J'avise alors les quelques pots de peinture qui traîne dans le coin. Une idée traverse mon esprit et un sourire diabolique s'étire sur mon visage. Tout doucement, je trempe ma main dans un pot de bleu et m'approche petit à petit de son visage pour lui faire une grosse trace sur sa sale gueule. Peut-être sera-t-elle plus jolie avec un peu de bleu... Histoire de cacher ses traits disgracieux.
Seulement, alors que je n'étais qu'à quelques millimètres de son visage, un pinceau bloque ma main en se positionnant entre deux de mes doigts et en me repoussant comme si je n'étais qu'un insecte agaçant. Et tout ça, sans qu'elle ne détourne les yeux de sa toile. Pour un peu, ç'aurait été presque classe...
Je ricane et cette fois-ci, au lieu de viser sa tête, je plaque ma main dans son cou. Je l'entends glapir et la sens frissonner avant qu'elle ne se lève une nouvelle fois et qu'elle me jette un regard acéré. Je souris de toutes mes dents avant d'éclater de rire. Sa tête en colère est vraiment trop amusante. Puis, elle siffle plus qu'elle ne dit :
"Dégage Marchal.
- Allons allons Chaton. Ce n'est pas si grave ; le bleu ciel est une couleur qui te va si bien au teint, je continue en riant.
- Sors d'ici enfoiré ! Tu m'empêche de bosser et ta présence me donne envie de gerber.
- Ouch. Ça me blesse que tu penses ça ma petite Alix, je réplique avec un sourire moqueur.
- Si tu savais comme je me fiche de tes putain d'états d'âmes Glenn.

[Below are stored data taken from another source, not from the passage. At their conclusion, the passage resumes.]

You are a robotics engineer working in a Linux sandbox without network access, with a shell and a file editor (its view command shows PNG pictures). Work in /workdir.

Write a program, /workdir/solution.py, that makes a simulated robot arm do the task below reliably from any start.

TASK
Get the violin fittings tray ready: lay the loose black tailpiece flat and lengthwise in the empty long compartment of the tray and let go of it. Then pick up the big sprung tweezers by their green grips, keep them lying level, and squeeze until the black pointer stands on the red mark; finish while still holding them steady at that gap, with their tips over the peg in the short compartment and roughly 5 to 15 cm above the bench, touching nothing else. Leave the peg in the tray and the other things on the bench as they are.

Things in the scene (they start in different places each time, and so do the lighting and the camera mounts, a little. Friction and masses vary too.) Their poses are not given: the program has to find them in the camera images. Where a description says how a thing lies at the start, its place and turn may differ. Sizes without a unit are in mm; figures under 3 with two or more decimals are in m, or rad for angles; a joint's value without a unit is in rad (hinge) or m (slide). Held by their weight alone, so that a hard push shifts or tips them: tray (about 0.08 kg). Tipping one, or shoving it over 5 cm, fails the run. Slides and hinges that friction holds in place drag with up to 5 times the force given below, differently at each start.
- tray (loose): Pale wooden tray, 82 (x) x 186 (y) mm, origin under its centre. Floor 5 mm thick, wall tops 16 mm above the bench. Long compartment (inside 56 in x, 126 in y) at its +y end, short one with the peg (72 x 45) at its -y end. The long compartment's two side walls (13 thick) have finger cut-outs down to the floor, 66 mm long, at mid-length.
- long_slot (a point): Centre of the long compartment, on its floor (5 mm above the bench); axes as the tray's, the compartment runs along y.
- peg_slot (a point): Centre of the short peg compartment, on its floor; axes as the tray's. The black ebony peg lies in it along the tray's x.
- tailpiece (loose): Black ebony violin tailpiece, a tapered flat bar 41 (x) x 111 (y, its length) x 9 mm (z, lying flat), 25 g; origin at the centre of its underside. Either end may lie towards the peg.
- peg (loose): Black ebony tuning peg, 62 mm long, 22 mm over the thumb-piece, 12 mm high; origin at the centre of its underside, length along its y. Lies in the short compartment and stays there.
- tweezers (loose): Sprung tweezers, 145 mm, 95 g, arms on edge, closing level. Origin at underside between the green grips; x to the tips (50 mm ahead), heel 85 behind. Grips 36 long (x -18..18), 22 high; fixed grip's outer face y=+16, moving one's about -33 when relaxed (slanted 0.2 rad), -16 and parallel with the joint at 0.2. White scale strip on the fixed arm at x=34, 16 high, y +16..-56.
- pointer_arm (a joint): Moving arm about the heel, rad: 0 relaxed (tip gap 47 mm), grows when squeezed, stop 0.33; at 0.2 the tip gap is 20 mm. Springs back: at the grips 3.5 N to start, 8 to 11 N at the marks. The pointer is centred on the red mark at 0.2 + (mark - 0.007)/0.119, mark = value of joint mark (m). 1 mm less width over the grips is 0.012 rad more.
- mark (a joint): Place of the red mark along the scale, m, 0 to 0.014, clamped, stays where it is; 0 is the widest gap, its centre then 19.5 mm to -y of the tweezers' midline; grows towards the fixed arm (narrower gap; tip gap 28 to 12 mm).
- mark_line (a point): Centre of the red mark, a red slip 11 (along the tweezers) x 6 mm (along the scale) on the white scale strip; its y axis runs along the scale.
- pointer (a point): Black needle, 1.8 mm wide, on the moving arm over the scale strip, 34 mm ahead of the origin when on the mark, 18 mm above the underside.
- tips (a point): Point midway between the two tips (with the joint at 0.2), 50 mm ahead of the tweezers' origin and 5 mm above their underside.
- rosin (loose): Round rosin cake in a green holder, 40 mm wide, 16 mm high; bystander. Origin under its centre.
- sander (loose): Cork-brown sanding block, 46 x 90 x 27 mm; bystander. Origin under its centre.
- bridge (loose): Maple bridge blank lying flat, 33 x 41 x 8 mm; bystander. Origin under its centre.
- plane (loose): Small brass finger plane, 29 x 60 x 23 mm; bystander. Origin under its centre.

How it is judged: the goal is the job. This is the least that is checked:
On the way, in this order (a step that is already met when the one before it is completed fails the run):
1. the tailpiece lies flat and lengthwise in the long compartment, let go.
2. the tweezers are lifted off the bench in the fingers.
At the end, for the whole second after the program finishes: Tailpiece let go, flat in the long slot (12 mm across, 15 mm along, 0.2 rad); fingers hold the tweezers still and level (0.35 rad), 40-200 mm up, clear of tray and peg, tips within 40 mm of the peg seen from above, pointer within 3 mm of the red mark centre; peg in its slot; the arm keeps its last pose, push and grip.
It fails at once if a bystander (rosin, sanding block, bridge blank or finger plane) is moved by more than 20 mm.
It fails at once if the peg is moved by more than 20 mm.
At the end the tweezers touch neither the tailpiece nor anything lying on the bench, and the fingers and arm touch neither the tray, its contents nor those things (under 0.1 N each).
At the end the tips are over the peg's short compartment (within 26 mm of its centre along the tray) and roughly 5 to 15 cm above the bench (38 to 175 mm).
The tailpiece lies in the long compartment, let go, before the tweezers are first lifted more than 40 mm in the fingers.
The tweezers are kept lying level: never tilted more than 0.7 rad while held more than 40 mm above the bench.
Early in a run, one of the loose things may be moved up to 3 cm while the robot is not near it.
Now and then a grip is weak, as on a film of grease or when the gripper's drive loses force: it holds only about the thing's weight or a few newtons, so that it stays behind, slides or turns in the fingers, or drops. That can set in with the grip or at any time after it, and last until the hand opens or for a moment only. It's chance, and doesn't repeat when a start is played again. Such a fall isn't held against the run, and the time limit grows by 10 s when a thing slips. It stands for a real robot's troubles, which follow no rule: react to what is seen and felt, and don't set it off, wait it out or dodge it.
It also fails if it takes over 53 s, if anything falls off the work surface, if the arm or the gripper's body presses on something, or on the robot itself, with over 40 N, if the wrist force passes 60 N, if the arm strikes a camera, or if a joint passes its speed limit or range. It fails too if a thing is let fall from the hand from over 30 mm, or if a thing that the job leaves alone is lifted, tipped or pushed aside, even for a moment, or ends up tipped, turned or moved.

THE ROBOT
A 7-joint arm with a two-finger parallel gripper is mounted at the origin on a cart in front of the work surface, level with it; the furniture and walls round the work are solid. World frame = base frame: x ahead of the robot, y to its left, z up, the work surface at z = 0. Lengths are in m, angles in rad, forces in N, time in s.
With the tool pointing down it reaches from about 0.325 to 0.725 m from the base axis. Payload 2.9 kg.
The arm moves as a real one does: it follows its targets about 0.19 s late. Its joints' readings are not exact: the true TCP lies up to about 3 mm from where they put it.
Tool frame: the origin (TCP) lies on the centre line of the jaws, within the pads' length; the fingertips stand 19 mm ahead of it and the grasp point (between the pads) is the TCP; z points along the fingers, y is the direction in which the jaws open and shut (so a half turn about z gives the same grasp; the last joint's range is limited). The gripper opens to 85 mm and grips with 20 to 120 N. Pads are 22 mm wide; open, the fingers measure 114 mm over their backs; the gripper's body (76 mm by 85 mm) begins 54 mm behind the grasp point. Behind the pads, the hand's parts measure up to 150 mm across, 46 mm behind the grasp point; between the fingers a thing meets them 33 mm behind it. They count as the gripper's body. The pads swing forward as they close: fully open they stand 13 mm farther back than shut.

- Oh... Ça me rend tellement triste ce que tu dis.
Tout son corps est crispé et à chaque instant, on dirait qu'elle va exploser. D'ailleurs, c'est ce qui semble arriver lorsqu'elle ajoute, les dents serrées :
- Va... te faire... voir.
- Si tu m'offres ton corps pour aller avec, j'en serais absolument ravi Chaton.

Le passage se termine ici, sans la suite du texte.